Sync Path: Training jobs write synchronized weights to:
{checkpoint_path}/arctic_rl_job_{job_id}/weight_sync.pt
Inference Pool Operations
Reset Prefix Cache
Clears KV cache for sampling and log_prob engines:
await server_state.reset_prefix_cache.remote(job_id=1)
Sleep Inference
Reduces GPU memory footprint by offloading weights:
results = await server_state.sleep_inference.remote(job_id=1, level=1)
# Returns: {"job_id": 1, "sampling": {...}, "log_prob": {...}}
Wake Inference
Restores GPU memory and re-initializes engines:
results = await server_state.wake_inference.remote(
tags=None, # or ["weights"], ["config"], etc.
restore_weights=True
)
The restore_weights parameter allows callers about to overwrite all weights (e.g., CUDA IPC sync) to skip the redundant CPU→GPU copy.
Job Lifecycle
Initialize
Creates workers/replicas and registers the job:
result = await server_state.initialize.remote(job_config_dict)
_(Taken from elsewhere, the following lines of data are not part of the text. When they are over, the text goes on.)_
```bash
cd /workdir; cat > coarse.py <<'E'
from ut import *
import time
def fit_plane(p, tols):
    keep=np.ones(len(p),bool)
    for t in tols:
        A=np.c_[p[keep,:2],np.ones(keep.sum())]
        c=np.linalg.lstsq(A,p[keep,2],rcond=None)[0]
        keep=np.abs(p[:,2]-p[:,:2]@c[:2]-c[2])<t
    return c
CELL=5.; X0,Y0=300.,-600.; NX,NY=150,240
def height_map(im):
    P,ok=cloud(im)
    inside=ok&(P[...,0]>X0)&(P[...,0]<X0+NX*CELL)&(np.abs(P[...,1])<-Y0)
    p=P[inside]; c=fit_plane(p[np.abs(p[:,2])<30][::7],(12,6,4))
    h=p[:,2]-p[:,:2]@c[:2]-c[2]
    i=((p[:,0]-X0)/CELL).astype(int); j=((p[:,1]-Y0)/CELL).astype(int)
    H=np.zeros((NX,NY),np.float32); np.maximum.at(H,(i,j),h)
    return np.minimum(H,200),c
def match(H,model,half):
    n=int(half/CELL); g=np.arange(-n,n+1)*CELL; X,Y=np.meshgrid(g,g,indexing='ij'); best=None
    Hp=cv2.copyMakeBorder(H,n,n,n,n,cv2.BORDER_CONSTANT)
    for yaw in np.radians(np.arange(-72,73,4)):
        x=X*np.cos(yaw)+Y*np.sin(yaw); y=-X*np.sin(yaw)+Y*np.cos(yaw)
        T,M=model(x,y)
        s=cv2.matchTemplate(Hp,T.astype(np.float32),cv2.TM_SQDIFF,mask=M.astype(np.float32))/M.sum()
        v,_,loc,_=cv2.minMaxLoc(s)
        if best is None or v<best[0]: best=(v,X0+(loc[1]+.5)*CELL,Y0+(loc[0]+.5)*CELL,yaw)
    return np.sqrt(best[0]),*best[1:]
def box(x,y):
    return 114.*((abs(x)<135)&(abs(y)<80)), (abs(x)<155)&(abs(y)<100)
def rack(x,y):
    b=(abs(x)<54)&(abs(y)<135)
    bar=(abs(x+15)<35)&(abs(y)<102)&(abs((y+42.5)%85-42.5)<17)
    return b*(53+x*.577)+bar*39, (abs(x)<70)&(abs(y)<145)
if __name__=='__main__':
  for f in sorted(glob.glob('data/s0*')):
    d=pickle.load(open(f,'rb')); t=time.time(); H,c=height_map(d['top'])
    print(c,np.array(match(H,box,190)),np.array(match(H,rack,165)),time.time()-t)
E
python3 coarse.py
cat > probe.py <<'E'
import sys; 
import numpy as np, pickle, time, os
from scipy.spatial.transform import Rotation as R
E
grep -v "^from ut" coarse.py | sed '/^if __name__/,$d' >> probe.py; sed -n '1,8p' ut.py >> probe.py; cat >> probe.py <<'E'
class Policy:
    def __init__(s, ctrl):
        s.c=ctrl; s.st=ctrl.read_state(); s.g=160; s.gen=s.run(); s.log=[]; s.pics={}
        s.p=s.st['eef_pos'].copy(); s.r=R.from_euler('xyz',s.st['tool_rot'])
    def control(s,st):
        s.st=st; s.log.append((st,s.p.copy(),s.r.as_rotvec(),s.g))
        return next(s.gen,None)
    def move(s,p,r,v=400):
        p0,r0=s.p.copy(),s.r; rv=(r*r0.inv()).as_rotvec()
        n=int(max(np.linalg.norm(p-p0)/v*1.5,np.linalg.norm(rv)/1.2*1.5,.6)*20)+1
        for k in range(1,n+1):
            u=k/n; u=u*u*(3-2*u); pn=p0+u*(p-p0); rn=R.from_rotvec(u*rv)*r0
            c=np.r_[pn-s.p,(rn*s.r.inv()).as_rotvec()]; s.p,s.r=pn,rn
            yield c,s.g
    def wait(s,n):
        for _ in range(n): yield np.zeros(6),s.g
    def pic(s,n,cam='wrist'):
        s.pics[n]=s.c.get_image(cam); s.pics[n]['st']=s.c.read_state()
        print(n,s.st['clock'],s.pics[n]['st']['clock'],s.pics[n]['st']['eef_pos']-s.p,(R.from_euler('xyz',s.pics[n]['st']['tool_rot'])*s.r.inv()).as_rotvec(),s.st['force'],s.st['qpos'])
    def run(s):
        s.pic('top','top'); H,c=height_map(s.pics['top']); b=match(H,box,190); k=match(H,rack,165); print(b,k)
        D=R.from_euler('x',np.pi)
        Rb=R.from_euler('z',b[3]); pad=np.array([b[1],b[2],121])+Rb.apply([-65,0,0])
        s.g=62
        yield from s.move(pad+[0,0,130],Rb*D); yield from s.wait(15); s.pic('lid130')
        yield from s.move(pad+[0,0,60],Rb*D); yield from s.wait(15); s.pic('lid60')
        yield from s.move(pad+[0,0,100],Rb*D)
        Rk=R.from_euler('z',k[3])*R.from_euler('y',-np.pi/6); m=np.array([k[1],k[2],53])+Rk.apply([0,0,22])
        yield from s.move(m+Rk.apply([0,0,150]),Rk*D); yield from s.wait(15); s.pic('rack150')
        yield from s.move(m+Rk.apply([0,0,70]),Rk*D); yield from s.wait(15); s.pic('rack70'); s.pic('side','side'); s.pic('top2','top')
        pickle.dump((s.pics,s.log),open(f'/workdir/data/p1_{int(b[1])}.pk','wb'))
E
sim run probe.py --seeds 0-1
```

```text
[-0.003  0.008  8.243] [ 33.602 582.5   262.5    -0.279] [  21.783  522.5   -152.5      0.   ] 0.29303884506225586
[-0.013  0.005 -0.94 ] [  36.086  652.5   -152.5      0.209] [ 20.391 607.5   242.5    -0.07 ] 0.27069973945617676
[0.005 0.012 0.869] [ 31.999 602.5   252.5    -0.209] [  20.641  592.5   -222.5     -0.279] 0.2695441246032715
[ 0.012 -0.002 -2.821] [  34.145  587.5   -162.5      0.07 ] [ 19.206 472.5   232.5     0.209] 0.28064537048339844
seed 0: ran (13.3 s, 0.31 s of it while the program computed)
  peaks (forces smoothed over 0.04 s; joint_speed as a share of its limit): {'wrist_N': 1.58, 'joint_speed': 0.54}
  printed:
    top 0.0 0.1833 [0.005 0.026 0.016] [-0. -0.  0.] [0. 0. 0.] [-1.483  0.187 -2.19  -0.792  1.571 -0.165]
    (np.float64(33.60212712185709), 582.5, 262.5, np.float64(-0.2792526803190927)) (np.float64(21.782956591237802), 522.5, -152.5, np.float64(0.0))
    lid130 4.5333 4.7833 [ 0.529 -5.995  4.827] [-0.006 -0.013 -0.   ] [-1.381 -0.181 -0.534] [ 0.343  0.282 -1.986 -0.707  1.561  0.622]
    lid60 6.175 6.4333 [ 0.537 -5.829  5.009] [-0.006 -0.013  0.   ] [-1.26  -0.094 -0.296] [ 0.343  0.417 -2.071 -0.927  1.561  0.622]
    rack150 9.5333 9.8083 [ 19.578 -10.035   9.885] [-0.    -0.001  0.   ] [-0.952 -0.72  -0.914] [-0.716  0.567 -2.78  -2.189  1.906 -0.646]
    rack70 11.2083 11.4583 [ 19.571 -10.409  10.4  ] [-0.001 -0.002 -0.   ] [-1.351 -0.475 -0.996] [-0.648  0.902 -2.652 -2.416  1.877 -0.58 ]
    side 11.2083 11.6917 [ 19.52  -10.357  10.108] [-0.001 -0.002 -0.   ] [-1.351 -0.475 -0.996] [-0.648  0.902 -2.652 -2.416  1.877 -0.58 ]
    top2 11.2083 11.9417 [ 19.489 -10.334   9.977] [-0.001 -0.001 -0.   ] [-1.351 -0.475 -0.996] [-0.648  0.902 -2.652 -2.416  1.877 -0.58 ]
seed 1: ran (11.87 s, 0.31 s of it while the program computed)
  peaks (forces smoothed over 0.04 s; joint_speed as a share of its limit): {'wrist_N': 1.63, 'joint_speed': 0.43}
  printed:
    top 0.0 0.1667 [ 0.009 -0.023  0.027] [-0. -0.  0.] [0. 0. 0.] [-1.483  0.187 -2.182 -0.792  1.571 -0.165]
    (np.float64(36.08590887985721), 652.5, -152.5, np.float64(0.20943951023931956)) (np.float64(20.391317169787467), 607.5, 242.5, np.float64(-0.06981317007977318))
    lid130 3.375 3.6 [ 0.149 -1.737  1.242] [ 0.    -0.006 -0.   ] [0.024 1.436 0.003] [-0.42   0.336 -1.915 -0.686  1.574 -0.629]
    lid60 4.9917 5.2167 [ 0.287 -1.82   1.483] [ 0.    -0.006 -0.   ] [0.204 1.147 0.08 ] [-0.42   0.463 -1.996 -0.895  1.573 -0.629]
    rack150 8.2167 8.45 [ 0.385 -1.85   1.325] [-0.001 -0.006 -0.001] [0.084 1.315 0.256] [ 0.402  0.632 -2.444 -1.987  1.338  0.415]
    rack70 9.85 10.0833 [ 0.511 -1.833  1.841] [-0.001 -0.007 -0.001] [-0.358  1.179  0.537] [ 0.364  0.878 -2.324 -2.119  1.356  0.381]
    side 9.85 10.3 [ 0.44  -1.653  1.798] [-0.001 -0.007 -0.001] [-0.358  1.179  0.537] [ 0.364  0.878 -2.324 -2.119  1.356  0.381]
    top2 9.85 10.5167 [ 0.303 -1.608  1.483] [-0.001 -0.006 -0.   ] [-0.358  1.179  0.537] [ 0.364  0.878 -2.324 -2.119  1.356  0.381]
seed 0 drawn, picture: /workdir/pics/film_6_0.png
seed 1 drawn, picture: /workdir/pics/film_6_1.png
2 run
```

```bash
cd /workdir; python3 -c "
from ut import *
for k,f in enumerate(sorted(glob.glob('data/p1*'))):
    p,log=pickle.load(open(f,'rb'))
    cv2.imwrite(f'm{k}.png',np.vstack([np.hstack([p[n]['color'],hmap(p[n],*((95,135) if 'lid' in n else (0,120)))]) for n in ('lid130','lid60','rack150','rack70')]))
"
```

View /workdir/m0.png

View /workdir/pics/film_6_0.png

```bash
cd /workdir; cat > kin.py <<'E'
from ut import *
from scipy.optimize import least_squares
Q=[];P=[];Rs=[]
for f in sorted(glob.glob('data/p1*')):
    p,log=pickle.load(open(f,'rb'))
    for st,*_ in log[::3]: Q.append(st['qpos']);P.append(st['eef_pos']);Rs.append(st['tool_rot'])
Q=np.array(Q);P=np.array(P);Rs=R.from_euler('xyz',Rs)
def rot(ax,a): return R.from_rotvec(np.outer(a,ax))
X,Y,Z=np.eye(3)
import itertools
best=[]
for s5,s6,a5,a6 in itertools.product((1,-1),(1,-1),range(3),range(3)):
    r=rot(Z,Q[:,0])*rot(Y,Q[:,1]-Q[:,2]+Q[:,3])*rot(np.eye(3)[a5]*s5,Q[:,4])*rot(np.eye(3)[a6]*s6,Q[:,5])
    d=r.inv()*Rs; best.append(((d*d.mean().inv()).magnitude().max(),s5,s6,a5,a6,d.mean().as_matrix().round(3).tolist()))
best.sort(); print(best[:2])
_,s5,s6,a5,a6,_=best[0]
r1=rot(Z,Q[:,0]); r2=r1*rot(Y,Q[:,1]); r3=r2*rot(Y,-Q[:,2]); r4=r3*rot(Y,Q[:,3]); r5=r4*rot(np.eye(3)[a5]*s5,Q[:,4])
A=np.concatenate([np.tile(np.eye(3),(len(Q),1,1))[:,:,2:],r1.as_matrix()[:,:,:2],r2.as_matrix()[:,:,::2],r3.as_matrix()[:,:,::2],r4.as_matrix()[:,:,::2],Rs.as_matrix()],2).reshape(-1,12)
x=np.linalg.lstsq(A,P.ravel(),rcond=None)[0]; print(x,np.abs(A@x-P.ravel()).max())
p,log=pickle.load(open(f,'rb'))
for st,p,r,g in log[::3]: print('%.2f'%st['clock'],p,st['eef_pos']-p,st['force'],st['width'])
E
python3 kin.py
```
# Returns: {"job_id": 1, "job_type": "training", "running": true}
Destroy
Cleans up workers/replicas and removes the job:
await server_state.destroy.remote(job_id=1, job_type="training")
Destroys:
- Training workers and clears worker list
- Sampling ReplicaPool via
shutdown() - Log prob workers (DeepSpeed) or ReplicaPool (vLLM)
Environment Variables
| Variable | Default | Purpose |
|---|---|---|
MASTER_PORT | 29500 (training), 29501 (log_prob) | NCCL rendezvous port for DeepSpeed workers |
ARL_WEIGHT_SYNC_PORT | 29600 | NCCL rendezvous port for weight synchronization |
VLLM_DISABLE_COMPILE_CACHE | 0 (colocate mode) | Enable triton cache for Arctic Inference integration |
ARCTIC_INFERENCE_ENABLED | — | Enable Arctic Inference in vLLM Ray workers |
VLLM_RAY_EXTRA_ENV_VAR_PREFIXES_TO_COPY | ARCTIC_INFERENCE_ | Propagate Arctic Inference env vars to Ray workers |
VLLM_RAY_PER_WORKER_GPUS | 0.33 / 0.33 / 0.34 | Fractional GPU allocation per worker in colocate mode |
Querying Server State
The server exposes async getter methods for monitoring:
# Get all jobs
jobs = await server_state.get_jobs.remote()
# Get training workers
workers = await server_state.get_training_workers.remote()
# Get sampling/log_prob pools
pool = await server_state.get_sampling_pool.remote()
lp_pool = await server_state.get_log_prob_pool.remote()
# Get configuration
colocate = await server_state.get_colocate.remote()
bucket_size = await server_state.get_weight_sync_bucket_size.remote()
Logging
The server initializes logging at INFO level with timestamp, logger name, level, and message:
2025-01-15 10:30:45,123 arctic_platform.rl.ray_server INFO [ArcticRLRayServer] initializing ray cluster
All output is prefixed with pr0() (rank-0 only) to avoid duplicate logs across distributed workers.